IMMORTALS (Gk. athánatoi), name of a corps of 10,000 Persian élite infantry soldiers in Herodotus (7.83.1, 211.1; 8.113.2). The later attestations in Athenaios (q.v.), Deipnosophistai 12.514c (who is quoting Heracleides of Cumae); Hesychius, Lexicon s.v. (with the erroneous definition as a “cavalry detachment”); Procopius (1.14.31); and other sources obviously derive from Herodotus’s usage, whereas Dio Cassius (52.27.1) used athánatoi, with reference to Rome, for a standing army (FIGURE 1).

All three passages of Herodotus are in connection with Xerxes’ campaign against Greece in 480–479 B.C.E. After having enumerated the generals of the six main corps of the Persian infantry (termed stratoû toû pezoû, 7.82), the historian mentions lastly, and as though in addition, Hydarnes (q.v., OPers. Vidṛna-), son of Hydarnes (the father evidently being identical with one of the six helpers of Darius against Gaumata in 522 B.C.E.), as the leader of the 10,000 select Persian troops called “the Immortals” (7.83.1). He continues, explaining this name with the following words: “When any one of them left the number incomplete, whether by force of death or of sickness, a substitute was appointed, so that they never were more or less than 10,000 men.” That the following information (7.83.2) on the “Persians” and all their gold jewelry, the carriages with their concubines, the large domestic staff, and the separate food transport is especially in regard to those Immortals, is in my opinion not clear from Herodotus’s words.

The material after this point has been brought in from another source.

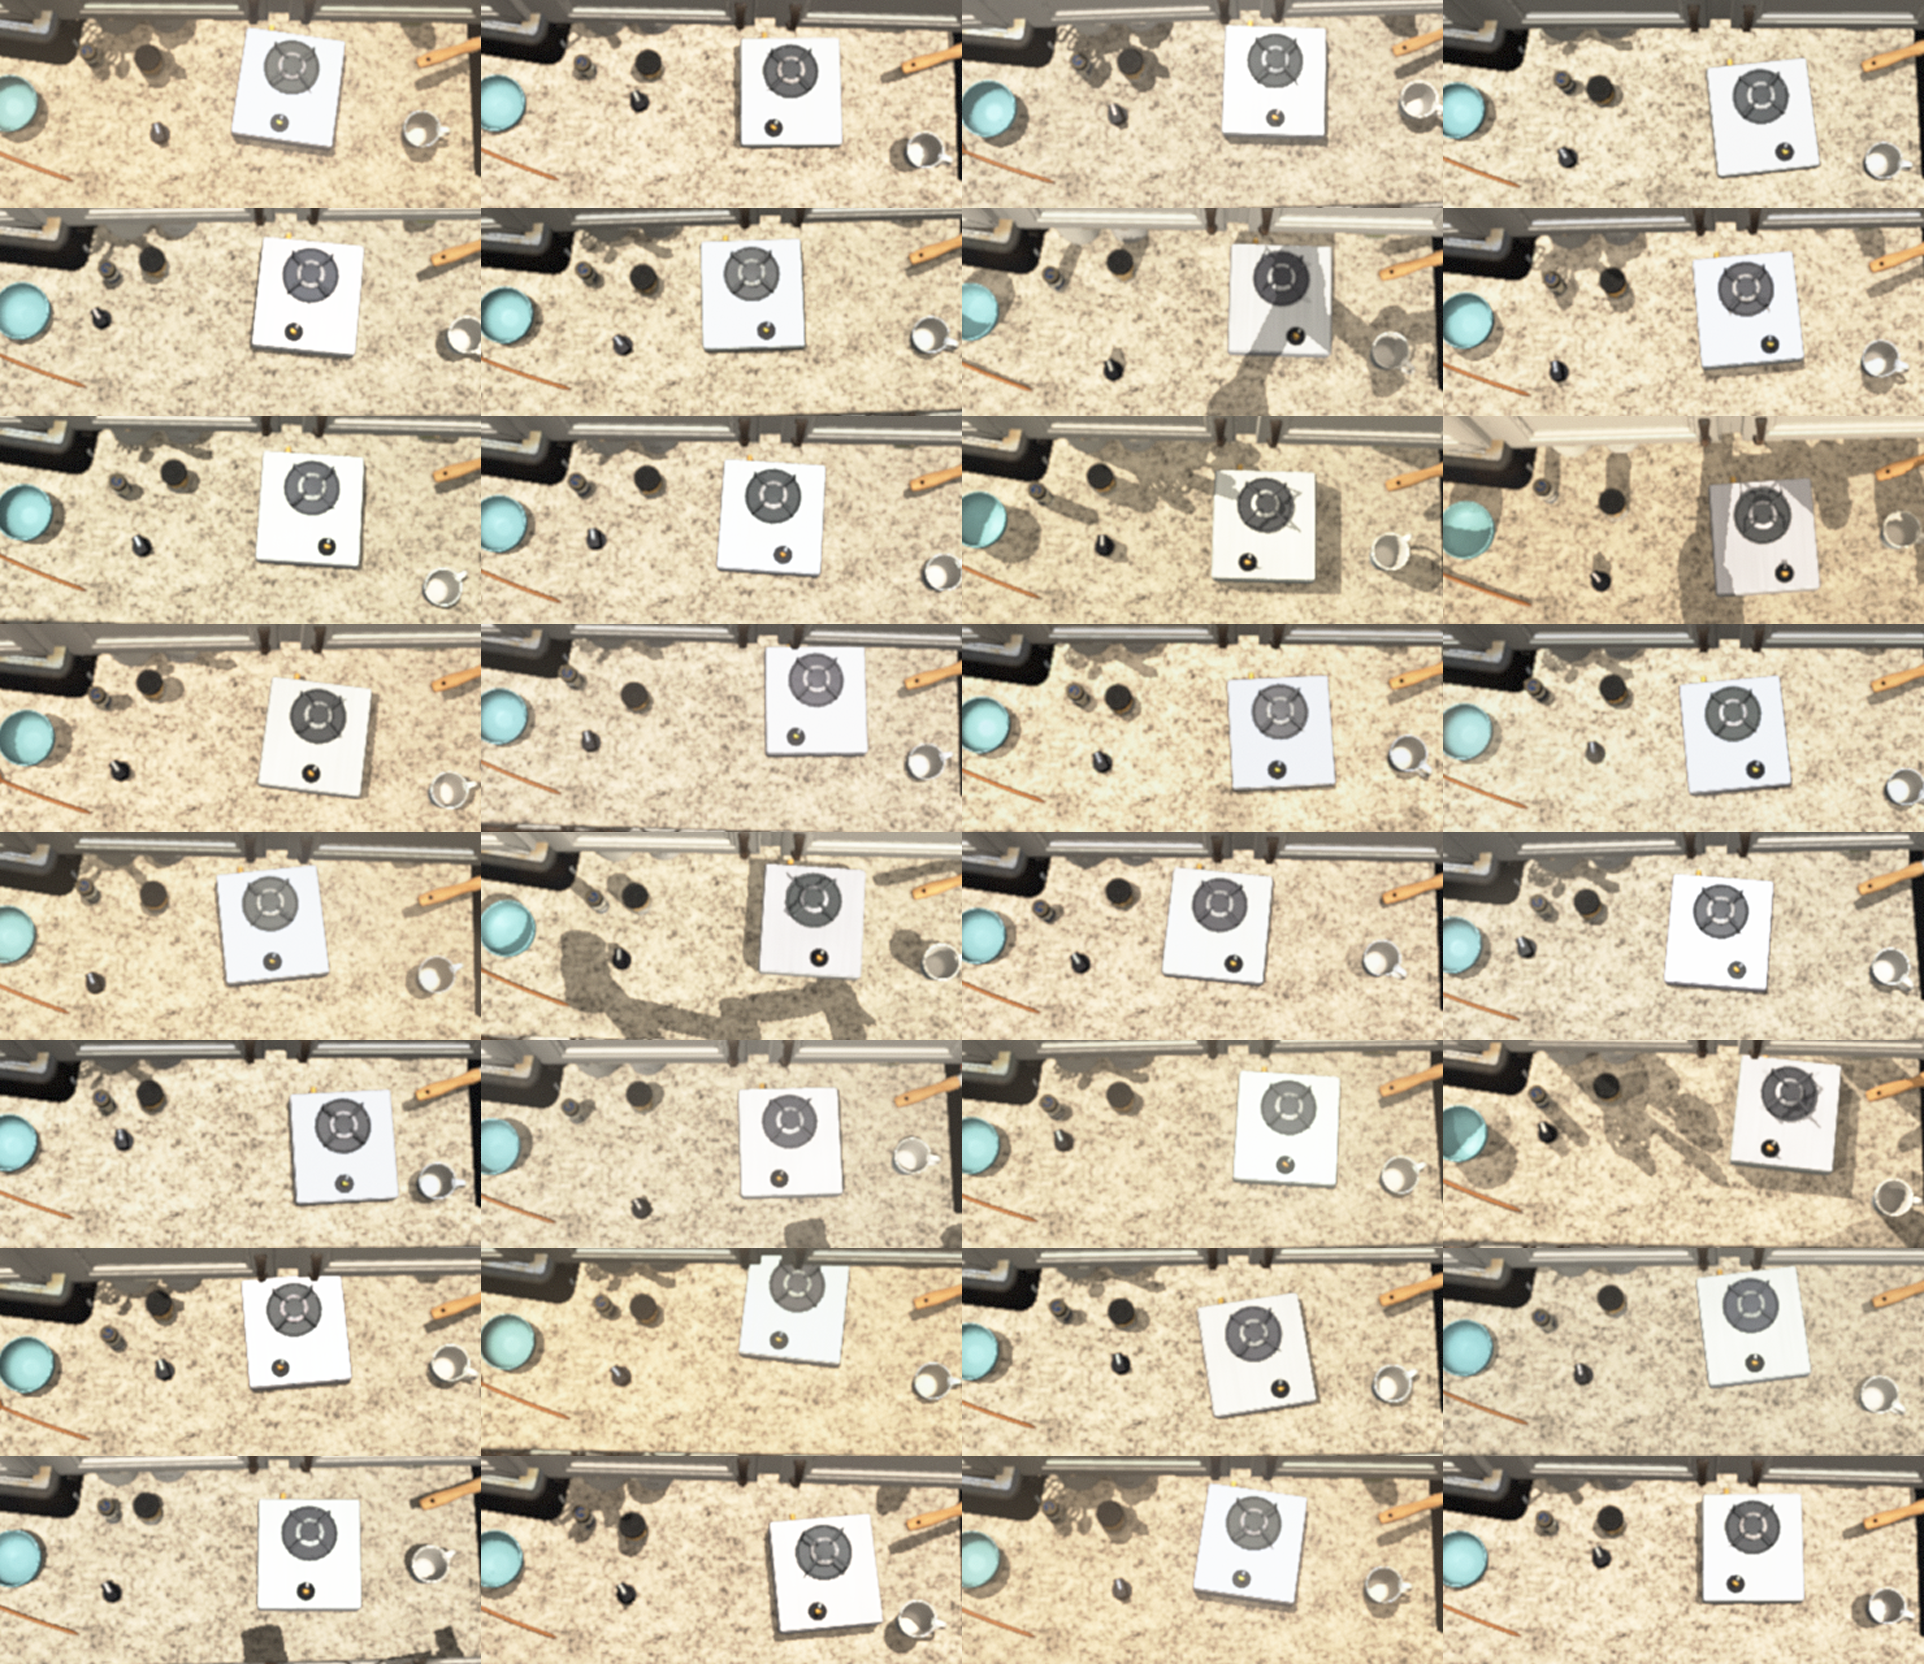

The Immortals played a particular part in the fighting at the pass of Thermopylae (see Hignett, pp. 143 ff., 361 ff.). There those Persians were brought into action (7.211.1) “whom the King called the Immortals and the leader of whom was Hydarnes,” but without success at the pass itself, until they turned the Spartans’ position by use of a mountain path called Anopaia, thanks to an act of betrayal by a local resident, Ephialtes.

As Xerxes began his withdrawal after the Persian defeat at Salamis, Mardonius, in order to continue the campaign in the following spring, chose first “all the so-called Immortals, without their leader Hydarnes, for he did not want to leave the king” (8.113.2). However, since the Immortals are never mentioned in connection with the operations of the year 479 B.C.E., it is quite probable that they returned to Asia together with Hydarnes and the king (as his bodyguard) and that the information given by Herodotus is simply wrong (cf. Hignett, p. 267).

Although the word athánatoi is not used in Herodotus (7.41.1), everybody is in agreement that this Persian (rather Iranian or simply royal) élite corps is alluded to in the description of the Persian army’s march from Sardis to the Hellespont. Among the troops following Xerxes there are mentioned “10,000 foot soldiers, chosen from the rest of the Persians” (7.41.1); “1,000 of them had spears with golden pomegranates at the lower end; they encircled the others all around, and the 9,000 on the inside of them had silver pomegranates” (7.41.2). Not only this account, which lists several other units of 1,000 or 10,000 men, but also some other reports found in Greek sources are somewhat confused, so that not every corps of 10,000 élite soldiers mentioned by some Greek author must be identified with the Immortals without hesitation.

The enumeration of the commanders-in-chief in Herodotus 7.82-83 may suggest that the Immortals stood outside the ordinary, elaborate decimal organization of the Persian army into units and sub-units of tens, hundreds, thousands, and myriads; but the fact that Herodotus expressly emphasized that “they were always kept at full strength indicates that the decimal organization was merely nominal in the rest of the infantry, at least for the larger units” (Hignett, p. 42). Moreover, whereas the names of the smaller units seem to be attested in the Elamite tablets (El. da-sa-ba-um = OPers. *daθa-ba [?] “decury,” El. sa-da-ba-um = OPers. *θata-ba- [?] “century”), those of the larger regiments are not known. Reconstructing *baivarabam for the division of 10,000 men (thus Sekunda, p. 5) is mere speculation, as is the reconstruction of *Amrtaka for the Immortals (ibid., p. 6). Also it is only conjecture to reconstruct the title of the commander of such a myriad as OIr. *baivar-pati- “chief of 10,000,” even on the basis of Gk. myriárchēs (Herodotus, 7.81).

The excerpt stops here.